Лишь однажды Алисия по-настоящему меня испугала. Дело было поздним вечером. Я искал в библиотеке, что бы почитать. К тому времени я практически вычерпал все ресурсы из собрания Рут Харрис, поэтому требовалось время, чтобы найти непрочитанную книгу. В итоге я остановился на биографии генерала Гордона[58]. Возвращаясь в хижину, я не увидел в окне света, и это показалось мне странным, поскольку я твердо помнил, что оставил лампу включенной. Но затем я увидел распахнутую дверь, которую совершенно точно закрывал. Очевидно, кто-то вошел в хижину и выключил свет. Естественно, я спросил себя – зачем и находятся ли эти люди по-прежнему там, в кромешной темноте. Что-то подсказывало мне, что так оно и есть. Я остановился у открытой двери и прислушался.
Внутри кто-то шевелился, матрас на диван-кровати скрипел в натужном, сексуальном ритме; и тут я услышал голос – хорошо знакомый голос, голос Алисии. Он произносил хорошо знакомые слова (во всяком случае, вариации хорошо знакомых слов), что я слышал от нее прежде: копрофемическая речь, непристойные слова, нецензурные выражения, вульгарное сексуальное стимулирование.
– Вот так, вот так, безумная ебучка, лижи мне лохматку, соси, щупай, кусай, засунь в нее свой язык, пальцы, руку засунь…
И так далее и в том же духе. И кого это, подумал я, она там стимулирует? Я мысленно пробежал список возможных действующих лиц: всех пациентов обоего пола. Кого из них она выбрала? А может, она не с одним, может, там три или четыре человека и все наслаждаются ее грязным лексиконом? Может, это Алисия – основной участник тех оргий, о которых говорил Чарльз Мэннинг?

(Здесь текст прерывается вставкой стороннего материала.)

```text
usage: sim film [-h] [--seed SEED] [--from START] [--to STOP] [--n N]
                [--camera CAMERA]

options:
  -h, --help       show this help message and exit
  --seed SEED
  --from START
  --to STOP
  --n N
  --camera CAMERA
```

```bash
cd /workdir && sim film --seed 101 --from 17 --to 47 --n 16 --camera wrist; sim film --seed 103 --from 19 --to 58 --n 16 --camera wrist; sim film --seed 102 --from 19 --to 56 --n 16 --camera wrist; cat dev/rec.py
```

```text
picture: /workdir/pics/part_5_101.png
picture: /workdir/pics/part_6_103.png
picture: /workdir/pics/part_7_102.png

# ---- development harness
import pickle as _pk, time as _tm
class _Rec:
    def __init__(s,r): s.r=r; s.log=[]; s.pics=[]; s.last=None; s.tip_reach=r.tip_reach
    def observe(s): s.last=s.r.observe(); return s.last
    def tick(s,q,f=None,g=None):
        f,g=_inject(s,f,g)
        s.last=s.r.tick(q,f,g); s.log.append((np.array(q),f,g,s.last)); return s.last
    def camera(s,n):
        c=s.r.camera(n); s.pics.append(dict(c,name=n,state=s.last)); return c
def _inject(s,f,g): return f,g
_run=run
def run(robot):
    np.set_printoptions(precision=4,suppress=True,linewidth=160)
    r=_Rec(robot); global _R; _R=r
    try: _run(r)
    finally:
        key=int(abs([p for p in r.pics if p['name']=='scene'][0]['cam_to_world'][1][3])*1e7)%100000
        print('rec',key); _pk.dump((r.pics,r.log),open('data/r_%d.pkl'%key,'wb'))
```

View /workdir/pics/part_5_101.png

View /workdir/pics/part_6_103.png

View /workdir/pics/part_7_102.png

Стоп, одну минуту. Так не годится. Это ведь у Алисии чересчур буйное воображение, а не у меня. Но в любом случае, с кем бы Алисия там ни упражнялась, она затащила их в мою кровать. Зачем она это сделала? Хотела нанести мне самое глубокое оскорбление, самую обидную пощечину или пошла на такой поступок, чтобы сильнее возбудиться?

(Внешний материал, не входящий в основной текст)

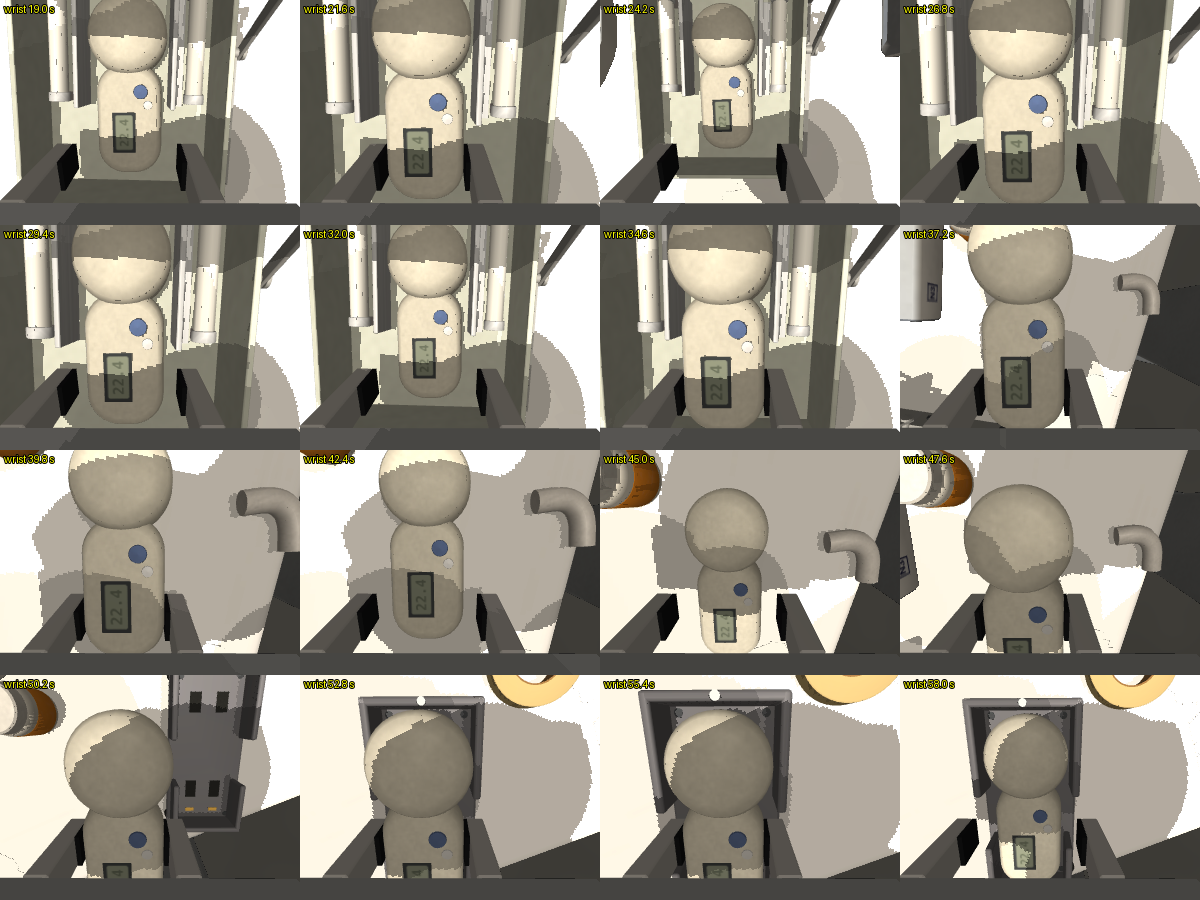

Я пытался придумать, что сделать или сказать. Ничего рационального в голову не приходило. Я не вполне владел собой. На автопилоте, рассерженный, но уязвленный, испуганный, но отчаянный, я влетел в хижину и включил верхний свет, готовый увидеть в своей в постели омерзительную порнуху. И разочарованно остолбенел – нет, обрадованно остолбенел, ибо свет изгнал все непристойные образы, всех сексуальных демонов. Алисия лежала в моей постели совершенно одна и, похоже, совершенно голая, но полностью прикрытая простынями. Она мастурбировала, а ее непристойности были обращены в пустоту. Глаза Алисии, такие беззащитные без очков в роговой оправе, щурились от яркого света. Увидев меня, она удивилась, но не смутилась.

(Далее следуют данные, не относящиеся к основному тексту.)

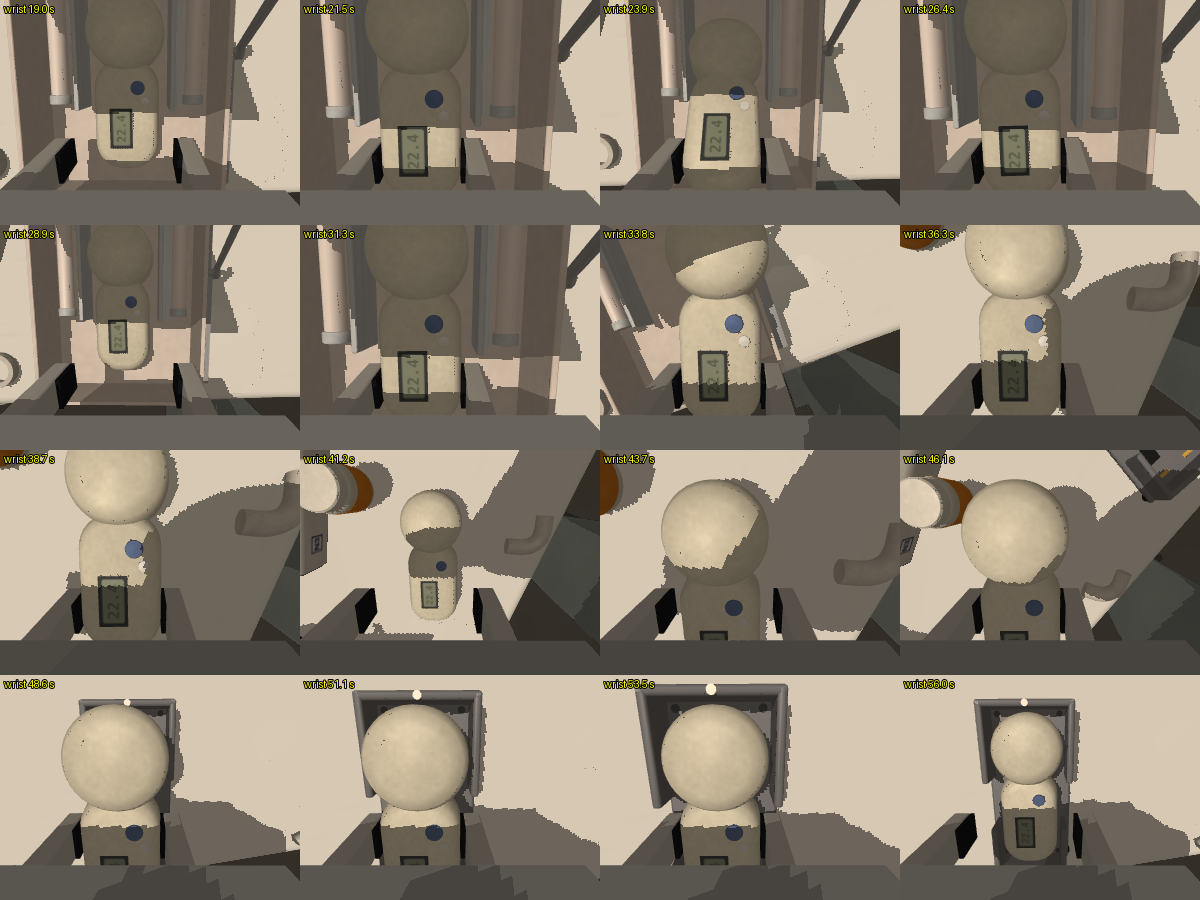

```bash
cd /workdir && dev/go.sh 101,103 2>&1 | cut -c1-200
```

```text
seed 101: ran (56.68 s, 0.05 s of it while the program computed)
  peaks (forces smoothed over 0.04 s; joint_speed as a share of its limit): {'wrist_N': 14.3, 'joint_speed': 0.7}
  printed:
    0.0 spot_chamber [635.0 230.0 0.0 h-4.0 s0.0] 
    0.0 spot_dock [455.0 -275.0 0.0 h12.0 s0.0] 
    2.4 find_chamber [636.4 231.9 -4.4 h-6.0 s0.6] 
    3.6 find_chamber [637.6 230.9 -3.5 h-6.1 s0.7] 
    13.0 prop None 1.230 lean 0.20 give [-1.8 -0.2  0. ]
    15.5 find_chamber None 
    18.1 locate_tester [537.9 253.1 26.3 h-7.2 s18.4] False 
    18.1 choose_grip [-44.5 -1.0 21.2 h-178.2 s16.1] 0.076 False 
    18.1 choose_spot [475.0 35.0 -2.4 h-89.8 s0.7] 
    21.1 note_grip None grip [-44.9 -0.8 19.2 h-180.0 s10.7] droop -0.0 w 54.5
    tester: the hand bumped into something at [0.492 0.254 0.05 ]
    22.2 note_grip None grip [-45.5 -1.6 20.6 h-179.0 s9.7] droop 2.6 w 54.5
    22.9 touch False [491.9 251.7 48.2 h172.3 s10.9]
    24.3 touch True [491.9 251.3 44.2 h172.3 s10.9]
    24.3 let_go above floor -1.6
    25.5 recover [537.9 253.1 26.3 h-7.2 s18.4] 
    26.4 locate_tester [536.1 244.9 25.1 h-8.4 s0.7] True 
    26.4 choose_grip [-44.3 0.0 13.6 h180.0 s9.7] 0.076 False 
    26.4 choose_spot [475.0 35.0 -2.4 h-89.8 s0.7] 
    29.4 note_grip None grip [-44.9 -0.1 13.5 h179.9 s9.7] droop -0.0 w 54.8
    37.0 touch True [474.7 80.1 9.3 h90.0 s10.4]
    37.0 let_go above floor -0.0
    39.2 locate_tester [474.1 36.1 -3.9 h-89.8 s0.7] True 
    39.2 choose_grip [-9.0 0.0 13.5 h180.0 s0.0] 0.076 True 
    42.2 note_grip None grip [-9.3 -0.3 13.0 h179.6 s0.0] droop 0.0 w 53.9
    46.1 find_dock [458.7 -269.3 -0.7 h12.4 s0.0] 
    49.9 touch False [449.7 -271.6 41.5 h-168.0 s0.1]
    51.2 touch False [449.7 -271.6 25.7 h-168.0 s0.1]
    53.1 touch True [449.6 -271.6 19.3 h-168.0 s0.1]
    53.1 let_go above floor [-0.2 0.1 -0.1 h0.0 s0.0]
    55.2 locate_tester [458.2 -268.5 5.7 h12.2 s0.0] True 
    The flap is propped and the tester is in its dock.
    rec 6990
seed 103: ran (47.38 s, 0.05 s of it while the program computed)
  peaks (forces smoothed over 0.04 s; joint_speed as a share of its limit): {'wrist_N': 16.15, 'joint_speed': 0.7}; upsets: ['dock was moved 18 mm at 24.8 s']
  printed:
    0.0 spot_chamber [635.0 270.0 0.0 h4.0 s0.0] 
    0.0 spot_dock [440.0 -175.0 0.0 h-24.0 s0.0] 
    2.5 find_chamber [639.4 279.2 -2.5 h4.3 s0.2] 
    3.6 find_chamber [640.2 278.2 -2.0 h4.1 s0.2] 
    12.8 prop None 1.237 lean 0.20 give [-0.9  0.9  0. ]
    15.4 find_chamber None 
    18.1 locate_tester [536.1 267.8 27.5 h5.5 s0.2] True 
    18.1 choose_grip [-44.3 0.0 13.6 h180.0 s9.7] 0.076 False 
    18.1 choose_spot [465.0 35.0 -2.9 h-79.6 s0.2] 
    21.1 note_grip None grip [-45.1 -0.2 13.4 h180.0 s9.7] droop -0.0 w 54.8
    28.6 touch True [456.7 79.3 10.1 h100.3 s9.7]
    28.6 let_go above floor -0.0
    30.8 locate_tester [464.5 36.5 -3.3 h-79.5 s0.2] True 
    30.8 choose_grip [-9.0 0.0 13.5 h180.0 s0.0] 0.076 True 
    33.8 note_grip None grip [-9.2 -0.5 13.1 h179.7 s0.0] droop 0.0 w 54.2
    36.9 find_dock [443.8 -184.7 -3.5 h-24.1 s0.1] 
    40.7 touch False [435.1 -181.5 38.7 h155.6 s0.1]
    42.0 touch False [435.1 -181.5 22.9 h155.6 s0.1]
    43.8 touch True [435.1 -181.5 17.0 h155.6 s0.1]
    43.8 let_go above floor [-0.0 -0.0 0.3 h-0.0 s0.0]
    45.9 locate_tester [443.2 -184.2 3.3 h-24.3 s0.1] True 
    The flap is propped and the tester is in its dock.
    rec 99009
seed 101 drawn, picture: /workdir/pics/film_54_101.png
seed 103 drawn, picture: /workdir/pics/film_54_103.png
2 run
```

– Выключи свет. Иди сюда и отдрочи меня, безумец.
Я сделал, что мне велели.
Потом Алисия рассказала, что хотела сделать мне сюрприз, но, лежа голышом в моей постели, стала думать обо мне, представлять, что я с ней буду делать, и от всего этого жутко возбудилась. А как следствие – начала мастурбировать и говорить. Произнося все эти непристойности, она представляла меня сексуальным безумцем, оказавшимся с ней в одной постели. Я был польщен и решил ей поверить.